The images were difficult to look at, patients on floors, others on benches, a ward system stretched well beyond its breaking point. The viral footage from Korle Bu Teaching Hospital that triggered renewed public concern about overcrowding at Ghana’s premier referral facility has now prompted its board chair to outline a reform plan. But Prof. Titus Beyuo is being honest about what it will take and how long it will take to get there.
Speaking this week in response to both the public outcry and a statement from the Korle Bu Doctors Association, Prof. Beyuo, who also serves as Member of Parliament for Lambussie, described a proposed shift in how the hospital manages bed allocation that he believes represents the only realistic path toward meaningful relief.
The core of the plan is a flexible bed classification system that would allow stabilized patients to be admitted to any ward with available beds, rather than waiting, sometimes indefinitely, for space to open in their designated unit. Under the current system, a patient assigned to Medical Four remains tied to that ward regardless of availability elsewhere. Under the proposed arrangement, that same patient could be admitted to Medical Three if that is where space exists, with their medical team following them.
“The doctor has to now go to the patient wherever the patient is,” Prof. Beyuo explained, a formulation that captures the fundamental cultural and operational shift the reform requires.
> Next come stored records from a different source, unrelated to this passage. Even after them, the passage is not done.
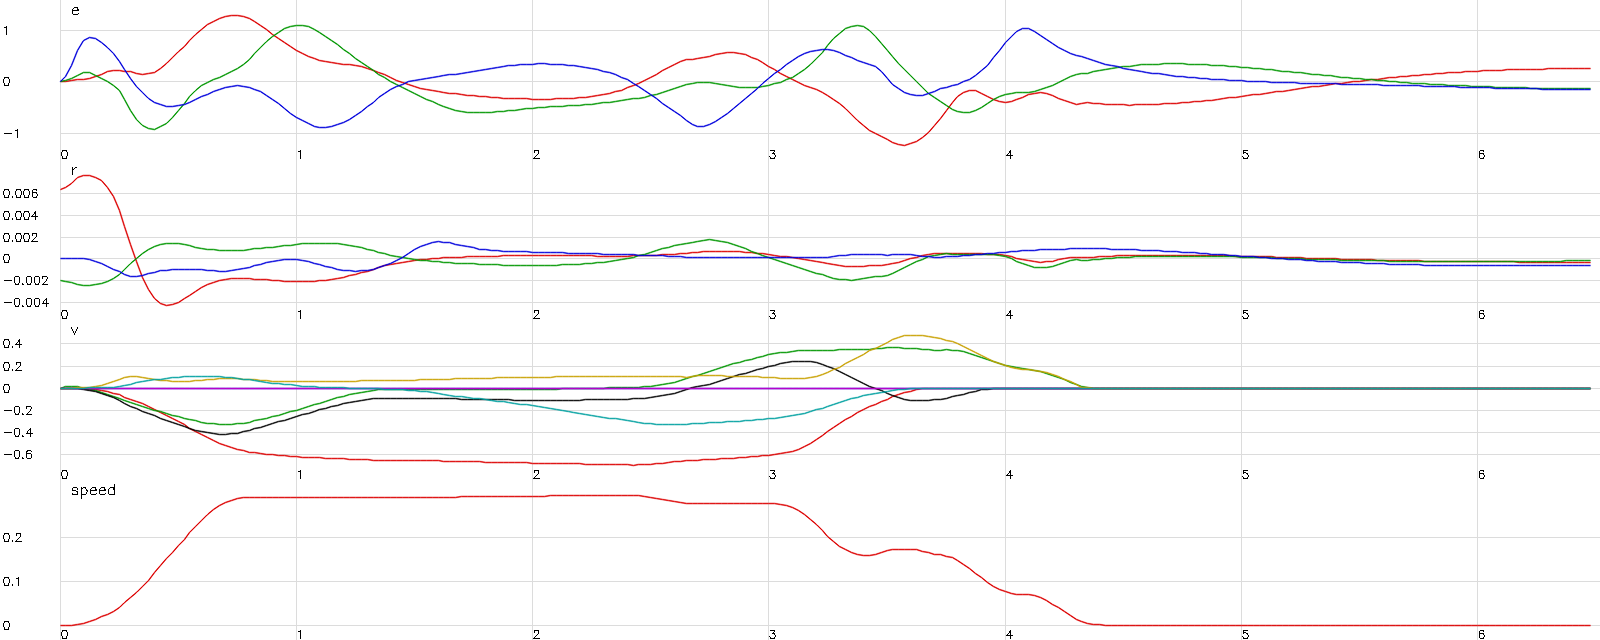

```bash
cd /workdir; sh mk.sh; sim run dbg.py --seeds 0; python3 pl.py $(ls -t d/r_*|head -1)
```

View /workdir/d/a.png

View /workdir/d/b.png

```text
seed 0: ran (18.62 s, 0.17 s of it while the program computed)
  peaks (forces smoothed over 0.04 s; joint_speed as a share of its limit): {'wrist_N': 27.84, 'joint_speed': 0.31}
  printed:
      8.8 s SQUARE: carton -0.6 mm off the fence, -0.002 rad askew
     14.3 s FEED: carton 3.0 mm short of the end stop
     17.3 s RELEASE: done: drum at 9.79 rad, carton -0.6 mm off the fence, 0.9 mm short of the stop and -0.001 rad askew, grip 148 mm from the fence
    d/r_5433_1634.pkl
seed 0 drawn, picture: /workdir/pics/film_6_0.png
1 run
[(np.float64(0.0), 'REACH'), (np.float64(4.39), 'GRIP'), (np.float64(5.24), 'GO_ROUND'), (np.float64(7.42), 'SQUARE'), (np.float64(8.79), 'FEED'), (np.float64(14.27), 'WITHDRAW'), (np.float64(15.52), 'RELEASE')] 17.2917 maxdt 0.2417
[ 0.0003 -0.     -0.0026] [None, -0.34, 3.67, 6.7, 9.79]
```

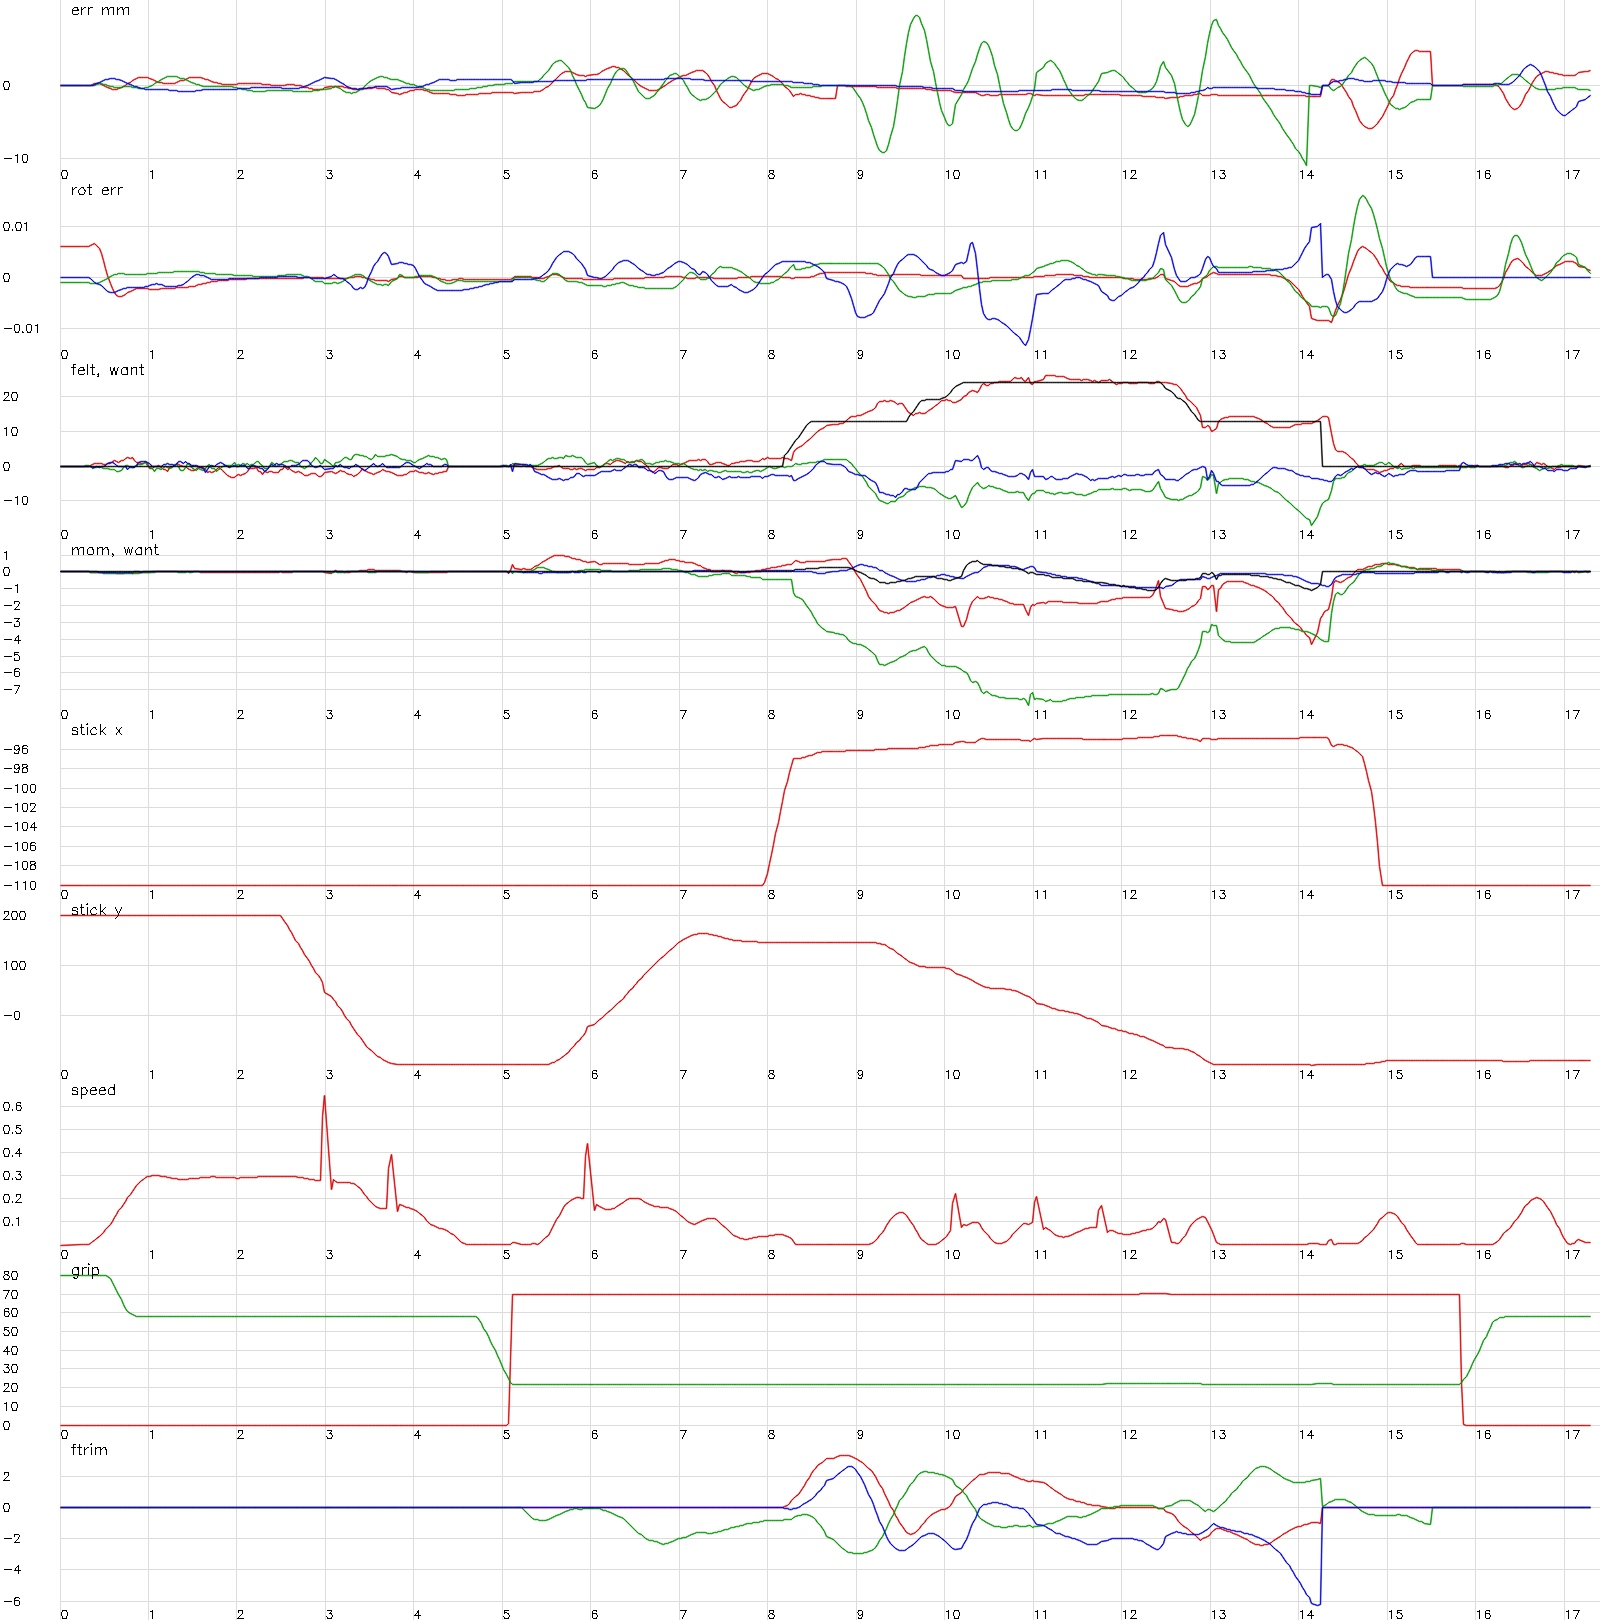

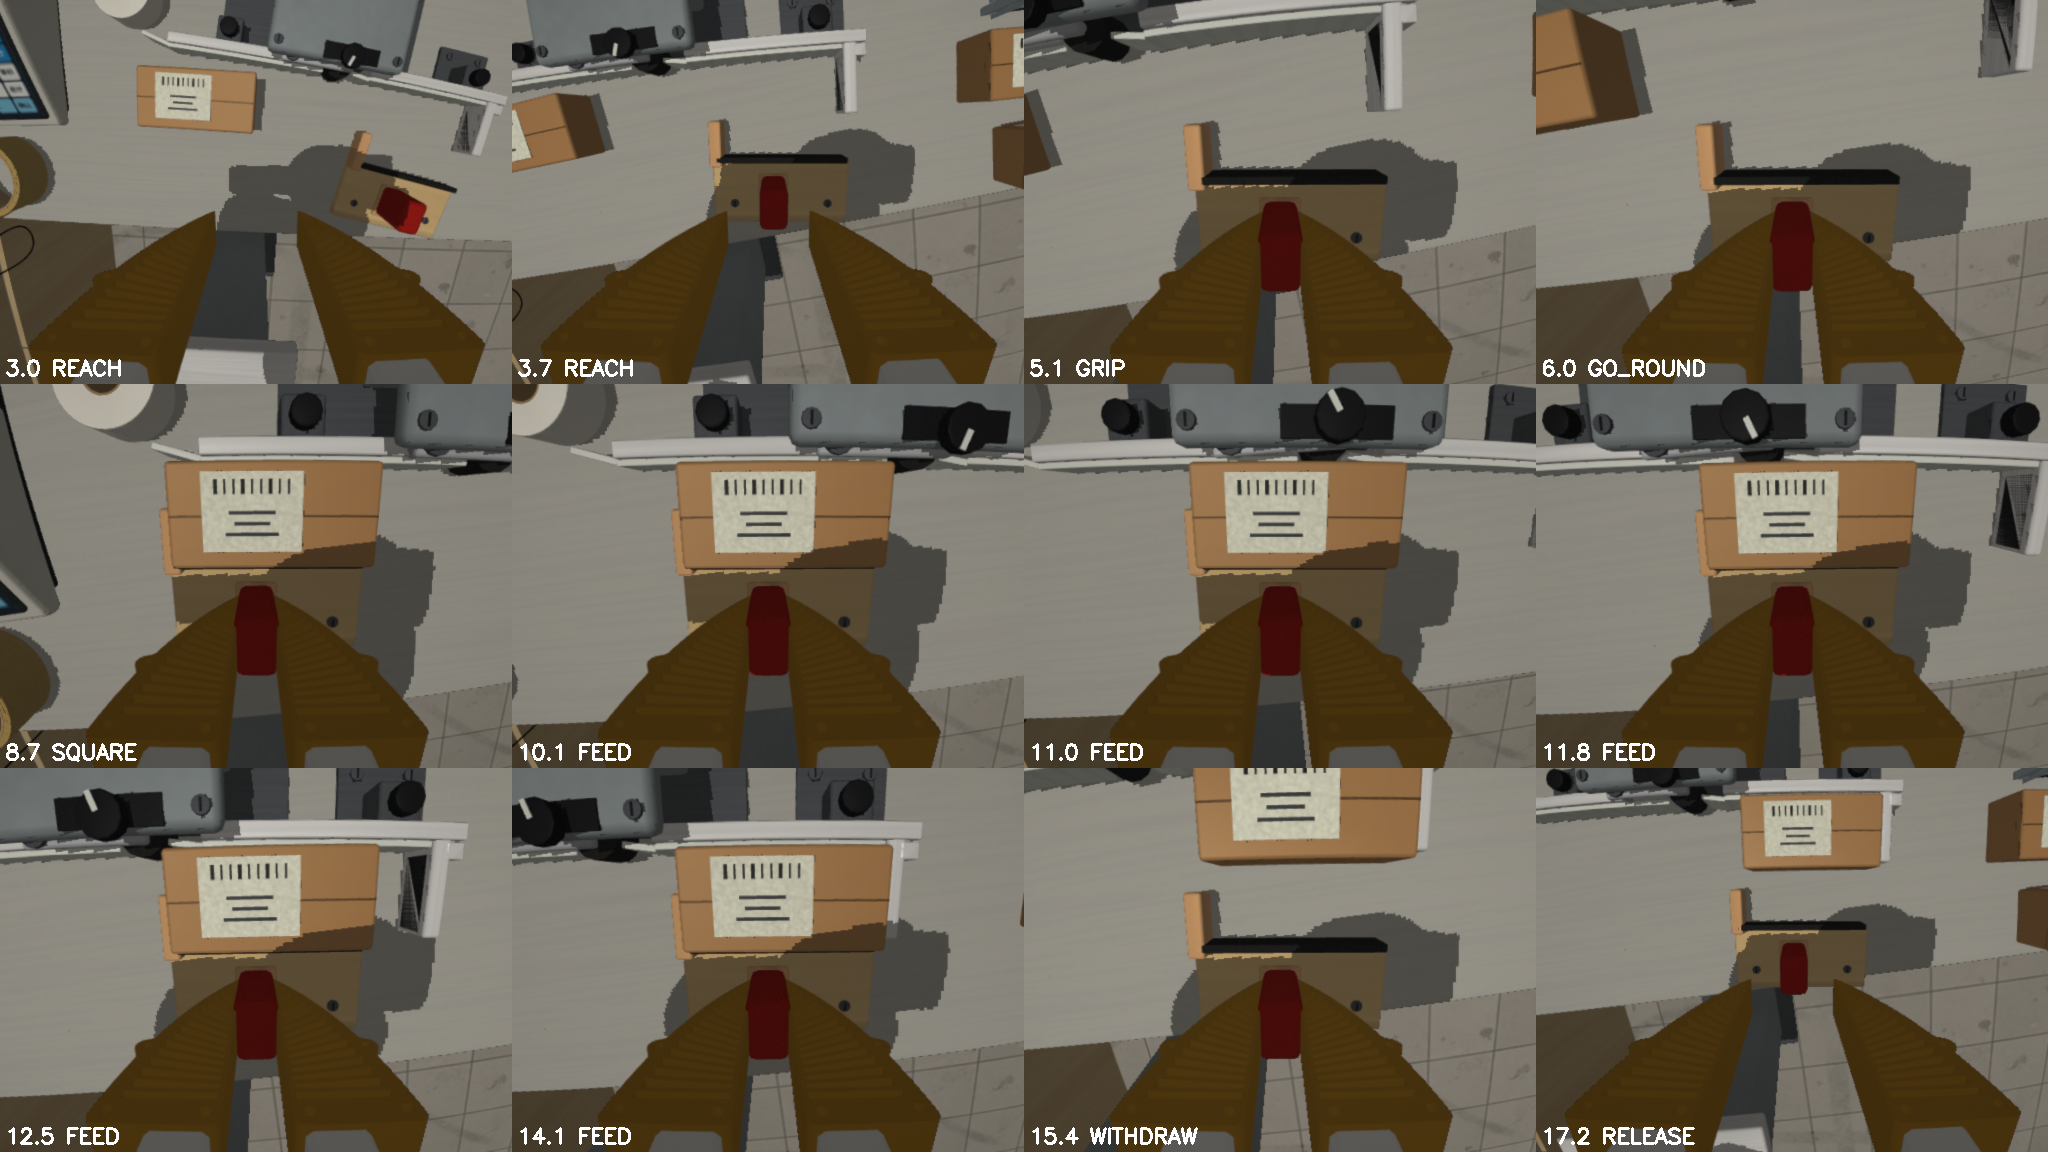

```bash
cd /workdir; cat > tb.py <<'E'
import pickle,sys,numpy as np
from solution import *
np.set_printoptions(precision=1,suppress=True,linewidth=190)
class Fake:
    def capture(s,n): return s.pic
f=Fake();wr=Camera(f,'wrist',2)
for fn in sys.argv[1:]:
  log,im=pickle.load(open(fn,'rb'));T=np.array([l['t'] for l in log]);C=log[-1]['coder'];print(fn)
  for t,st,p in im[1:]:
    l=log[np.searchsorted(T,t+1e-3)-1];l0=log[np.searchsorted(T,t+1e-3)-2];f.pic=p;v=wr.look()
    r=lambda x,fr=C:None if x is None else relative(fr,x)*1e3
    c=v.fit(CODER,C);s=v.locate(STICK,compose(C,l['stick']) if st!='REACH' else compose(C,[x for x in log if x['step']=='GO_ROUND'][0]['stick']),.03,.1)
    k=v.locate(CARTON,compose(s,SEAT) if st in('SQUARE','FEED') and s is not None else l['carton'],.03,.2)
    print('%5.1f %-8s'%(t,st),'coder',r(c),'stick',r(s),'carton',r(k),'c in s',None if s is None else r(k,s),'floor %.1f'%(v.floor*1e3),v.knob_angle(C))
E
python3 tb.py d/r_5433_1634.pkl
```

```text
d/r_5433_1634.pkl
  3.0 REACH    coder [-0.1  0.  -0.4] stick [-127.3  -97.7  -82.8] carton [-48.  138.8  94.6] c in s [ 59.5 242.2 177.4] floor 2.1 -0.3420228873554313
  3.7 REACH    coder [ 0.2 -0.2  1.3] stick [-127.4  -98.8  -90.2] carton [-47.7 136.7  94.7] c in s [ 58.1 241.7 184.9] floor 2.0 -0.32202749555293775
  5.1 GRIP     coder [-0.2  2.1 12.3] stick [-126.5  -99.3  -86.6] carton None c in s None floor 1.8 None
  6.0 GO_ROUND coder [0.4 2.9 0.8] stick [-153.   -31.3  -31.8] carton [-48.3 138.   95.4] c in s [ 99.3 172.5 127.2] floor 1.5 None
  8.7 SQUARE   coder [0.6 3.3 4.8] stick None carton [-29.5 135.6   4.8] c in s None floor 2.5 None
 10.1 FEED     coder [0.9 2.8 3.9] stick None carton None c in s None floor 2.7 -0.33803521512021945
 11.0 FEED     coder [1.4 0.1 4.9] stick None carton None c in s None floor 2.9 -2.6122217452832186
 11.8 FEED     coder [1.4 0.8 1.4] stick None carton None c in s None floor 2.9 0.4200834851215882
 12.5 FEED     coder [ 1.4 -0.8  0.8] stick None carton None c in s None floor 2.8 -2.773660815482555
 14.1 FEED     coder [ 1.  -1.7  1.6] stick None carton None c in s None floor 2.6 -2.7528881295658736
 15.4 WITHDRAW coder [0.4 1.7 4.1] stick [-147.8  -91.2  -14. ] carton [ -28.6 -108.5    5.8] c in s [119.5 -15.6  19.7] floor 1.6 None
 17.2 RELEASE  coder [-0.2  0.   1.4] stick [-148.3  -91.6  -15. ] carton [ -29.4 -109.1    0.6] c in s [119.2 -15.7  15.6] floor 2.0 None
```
It is, as he acknowledged, a significant departure from how medical teams have traditionally functioned. Doctors accustomed to managing patients in specific, familiar wards will need training, time, and institutional support to adjust to a more fluid model. The reform cannot be decreed into existence; it has to be built through a process of education, preparation, and gradual implementation.
“We should be training and informing our colleagues about these changes. But it is the only way they can manage the situation efficiently,” he said.
The complexity deepens when the full infrastructure requirements of the new system are laid out. A functional command centre, the relocation of the ambulance service’s call centre, and the deployment of physicians to perform real-time online patient sorting are all prerequisites. Ghana’s ambulance fleet, comprising more than 200 vehicles, must be integrated into the system to enable meaningful coordination between facilities.
And then there is the sheer scale of the training exercise. Korle Bu alone employs over 7,000 staff. Comparable rollouts would be needed at Komfo Anokye Teaching Hospital, Cape Coast Teaching Hospital, and other major facilities across the country, each with its own workforce, ingrained practices, and adjustment curve.
Prof. Beyuo is not dismissing the problem’s urgency. The overcrowding at Korle Bu is real, its human cost visible, and the pressure for action legitimate. But he is framing the truth about what systemic healthcare reform actually requires, that lasting change and quick fixes are rarely the same thing, and that the scale of what needs to be built means the process will unfold over time rather than overnight.
The reform plan is coming. The images that sparked the conversation deserve that commitment. But between the plan and the reality lies a substantial amount of work, and Prof. Beyuo is asking stakeholders to hold both the urgency and the patience at the same time.